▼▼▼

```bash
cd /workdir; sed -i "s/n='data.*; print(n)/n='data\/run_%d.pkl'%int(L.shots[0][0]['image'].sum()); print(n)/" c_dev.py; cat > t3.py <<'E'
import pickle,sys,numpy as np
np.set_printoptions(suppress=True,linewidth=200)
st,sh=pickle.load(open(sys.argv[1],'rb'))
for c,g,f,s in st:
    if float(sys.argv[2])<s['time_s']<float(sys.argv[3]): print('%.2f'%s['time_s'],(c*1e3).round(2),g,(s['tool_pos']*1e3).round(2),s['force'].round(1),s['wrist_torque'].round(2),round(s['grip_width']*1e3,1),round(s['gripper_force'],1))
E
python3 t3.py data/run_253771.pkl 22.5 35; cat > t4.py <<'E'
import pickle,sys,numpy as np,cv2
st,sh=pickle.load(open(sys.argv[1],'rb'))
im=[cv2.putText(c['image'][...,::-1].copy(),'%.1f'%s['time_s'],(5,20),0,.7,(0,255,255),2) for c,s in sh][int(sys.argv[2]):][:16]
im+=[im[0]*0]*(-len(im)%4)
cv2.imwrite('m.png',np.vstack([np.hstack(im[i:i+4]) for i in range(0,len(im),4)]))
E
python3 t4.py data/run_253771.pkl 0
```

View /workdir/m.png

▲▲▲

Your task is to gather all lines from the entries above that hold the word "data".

cd /workdir; sed -i "s/n='data.*; print(n)/n='data\/run_%d.pkl'%int(L.shots[0][0]['image'].sum()); print(n)/" c_dev.py; cat > t3.py <<'E'
python3 t3.py data/run_253771.pkl 22.5 35; cat > t4.py <<'E'
python3 t4.py data/run_253771.pkl 0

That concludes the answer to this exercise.